The limitation period for claims for defects shall be two years, unless the law provides for longer limitation periods. The statutory provisions on the suspension of expiry for recourse claims shall remain unaffected.

The Supplier’s warranty and liability obligations shall be governed by the statutory provisions.

If any contractual penalty has been agreed, we may demand its payment even if we do not reserve the right to do so upon acceptance of the performance. However, the contractual penalty must be asserted at the latest at the time of final payment.

The Supplier shall indemnify and hold us harmless from any liability towards third parties arising from producer’s liability or product liability to the extent that Supplier is responsible for the product defect giving rise to the liability.

The Supplier shall be obliged to take out and maintain liability insurance with an appropriate coverage for personal injury and material damage.

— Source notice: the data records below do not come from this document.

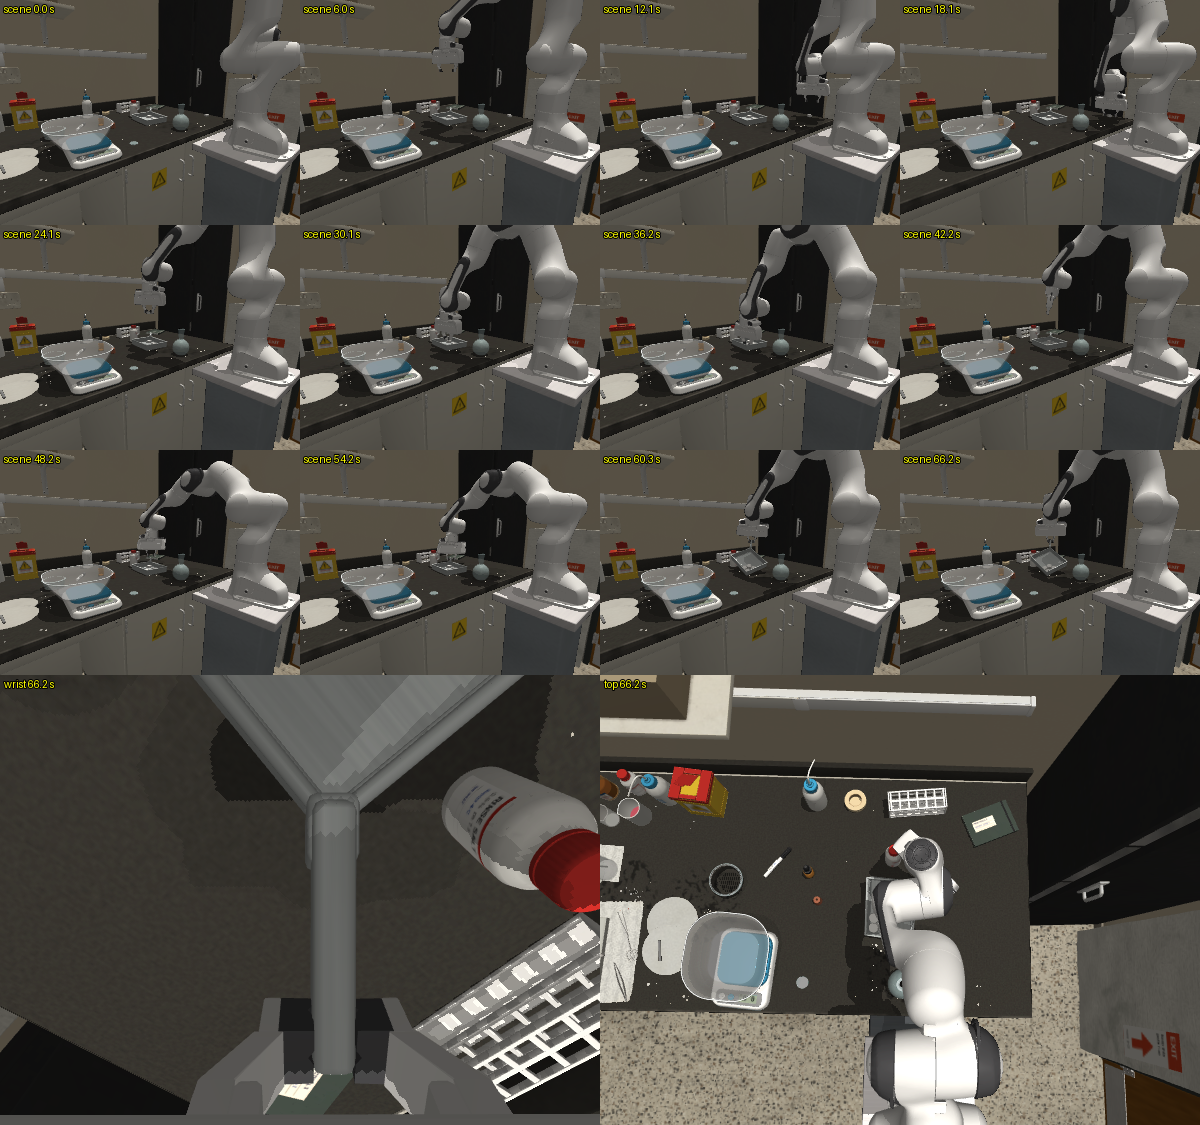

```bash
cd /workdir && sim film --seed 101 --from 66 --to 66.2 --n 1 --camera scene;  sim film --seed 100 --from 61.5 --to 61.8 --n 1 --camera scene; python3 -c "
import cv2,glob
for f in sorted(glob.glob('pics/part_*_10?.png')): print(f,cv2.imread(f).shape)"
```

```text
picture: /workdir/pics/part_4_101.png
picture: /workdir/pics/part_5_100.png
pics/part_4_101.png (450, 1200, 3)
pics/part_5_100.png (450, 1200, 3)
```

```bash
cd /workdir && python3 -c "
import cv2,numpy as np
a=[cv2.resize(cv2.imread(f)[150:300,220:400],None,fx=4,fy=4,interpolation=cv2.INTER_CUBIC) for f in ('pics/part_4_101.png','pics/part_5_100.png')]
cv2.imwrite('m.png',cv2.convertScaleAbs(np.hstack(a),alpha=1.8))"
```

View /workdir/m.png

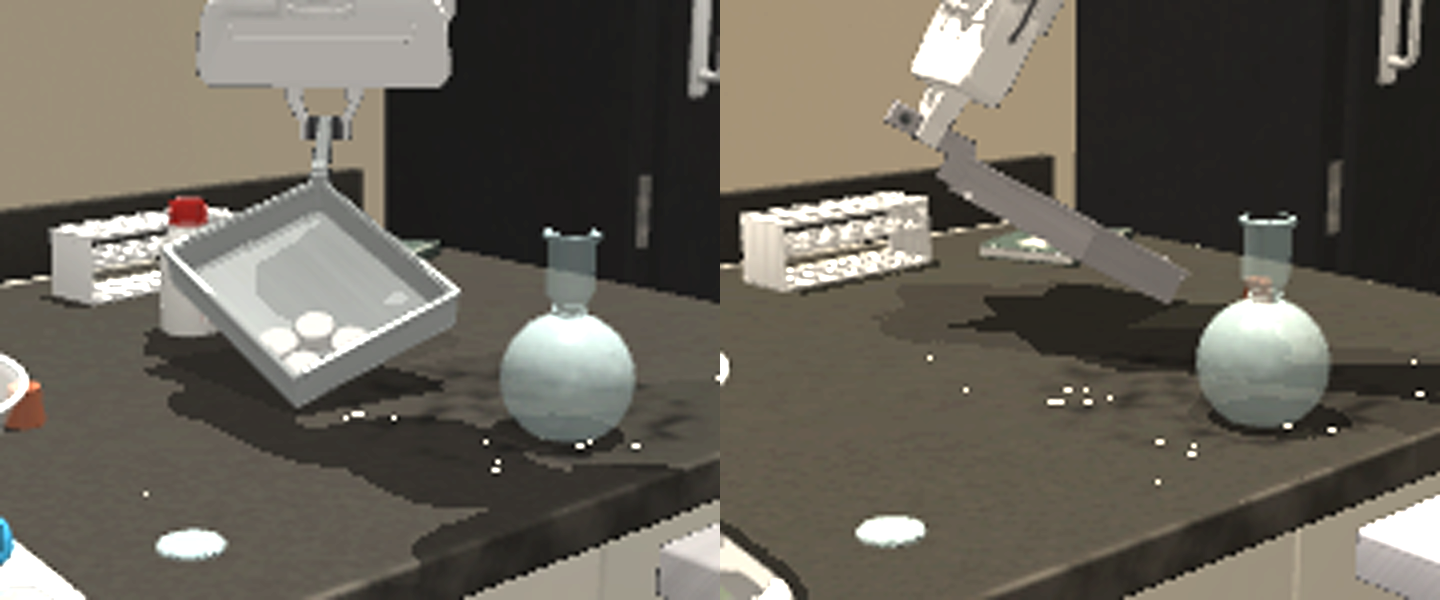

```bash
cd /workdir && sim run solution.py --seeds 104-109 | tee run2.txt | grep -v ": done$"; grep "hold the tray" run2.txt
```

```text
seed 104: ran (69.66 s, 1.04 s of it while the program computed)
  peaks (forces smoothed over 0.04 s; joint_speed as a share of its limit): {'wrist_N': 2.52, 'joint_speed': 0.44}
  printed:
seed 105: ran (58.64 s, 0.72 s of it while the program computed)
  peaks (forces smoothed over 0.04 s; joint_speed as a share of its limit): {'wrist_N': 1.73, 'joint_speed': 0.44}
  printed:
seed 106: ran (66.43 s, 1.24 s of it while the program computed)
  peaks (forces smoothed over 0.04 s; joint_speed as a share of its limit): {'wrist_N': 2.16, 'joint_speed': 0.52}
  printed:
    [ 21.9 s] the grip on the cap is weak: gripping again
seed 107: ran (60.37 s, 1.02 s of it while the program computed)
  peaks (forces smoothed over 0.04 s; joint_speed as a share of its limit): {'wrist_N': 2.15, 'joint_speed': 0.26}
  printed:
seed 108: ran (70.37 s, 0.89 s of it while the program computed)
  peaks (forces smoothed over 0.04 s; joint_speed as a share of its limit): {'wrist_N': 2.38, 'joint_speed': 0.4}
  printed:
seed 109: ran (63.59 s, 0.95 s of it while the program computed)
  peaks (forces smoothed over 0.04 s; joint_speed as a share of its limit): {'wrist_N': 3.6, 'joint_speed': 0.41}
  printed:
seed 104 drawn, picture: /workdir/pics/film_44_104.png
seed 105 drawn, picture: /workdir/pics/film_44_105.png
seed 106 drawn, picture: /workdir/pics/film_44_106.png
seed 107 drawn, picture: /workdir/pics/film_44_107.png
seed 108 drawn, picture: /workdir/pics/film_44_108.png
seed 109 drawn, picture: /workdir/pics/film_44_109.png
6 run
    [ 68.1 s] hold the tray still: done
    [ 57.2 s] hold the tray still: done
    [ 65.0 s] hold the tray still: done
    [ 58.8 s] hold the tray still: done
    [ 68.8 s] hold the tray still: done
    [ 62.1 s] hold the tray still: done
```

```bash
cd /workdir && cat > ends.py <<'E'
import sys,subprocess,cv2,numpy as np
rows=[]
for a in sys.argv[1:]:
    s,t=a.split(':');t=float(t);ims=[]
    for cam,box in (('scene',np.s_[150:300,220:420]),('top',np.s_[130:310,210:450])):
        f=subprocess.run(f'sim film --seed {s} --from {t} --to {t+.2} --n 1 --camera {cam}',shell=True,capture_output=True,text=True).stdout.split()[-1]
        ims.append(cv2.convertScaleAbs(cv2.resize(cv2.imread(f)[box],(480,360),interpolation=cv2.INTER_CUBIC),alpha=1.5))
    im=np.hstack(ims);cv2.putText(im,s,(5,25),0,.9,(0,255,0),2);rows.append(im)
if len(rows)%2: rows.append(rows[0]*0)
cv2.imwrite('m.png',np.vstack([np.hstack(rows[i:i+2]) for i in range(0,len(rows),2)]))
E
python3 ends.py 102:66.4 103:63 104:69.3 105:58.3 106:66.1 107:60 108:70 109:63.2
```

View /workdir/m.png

The Supplier shall only be entitled to a right of set-off in the case of undisputed or legally established claims. The Supplier shall only be entitled to a right of retention in the case of such undisputed or legally established claims which originate from the same individual contractual relationship.

Supplier’s right to transfer its claims against us to third parties shall be excluded.

Supplier undertakes to support us at all times with the investigation of claims and the resolution of disputes relating to the its deliveries by making personnel available for interviews, providing access to documents and files, and supplying all information reasonably requested by us, and by assisting us in making any necessary notifications to the competent authorities.

The Supplier shall be obliged to keep confidential the confidential information received from us or brought to its knowledge, not to disclose it to third parties (subject to Clause 12.2) and to use it only insofar as this is necessary for the proper execution of the contractual relations.

The Supplier may only disclose confidential information to employees and consultants to the extent that this is necessary for the proper fulfilment of contractual relations. The Supplier shall be obliged to subject such employees and consultants to the confidentiality obligation referred to in Clause 12.1 and to prove this to us in writing upon request.

The confidentiality obligation shall not apply to information that was already in the public domain at the time it was communicated to the Supplier or which became public knowledge after it was communicated without the Supplier’s involvement.

The disclosure of confidential information and corresponding documents shall not create any rights to our industrial property rights, our know-how or our copyrights.

The place of performance for the delivery of the goods shall be the destination named by us. The place of performance for our payments shall be the place of our registered office under commercial law.

The place of jurisdiction for all disputes arising from these GTP shall be Brugg (Canton of Aargau, Switzerland). However, instead of the aforementioned court, we shall be entitled to invoke any other court having jurisdiction according to the statutory provisions, in particular the Aargau Commercial Court in Aarau (Canton of Aargau, Switzerland).

Swiss substantive law is applicable to these GTP under exclusion of the UN Convention on Contracts for the International Sale of Goods (CISG). Swiss substantive law shall apply to these GTP under exclusion of the UN Convention on Contracts for the International Sale of Goods (CISG).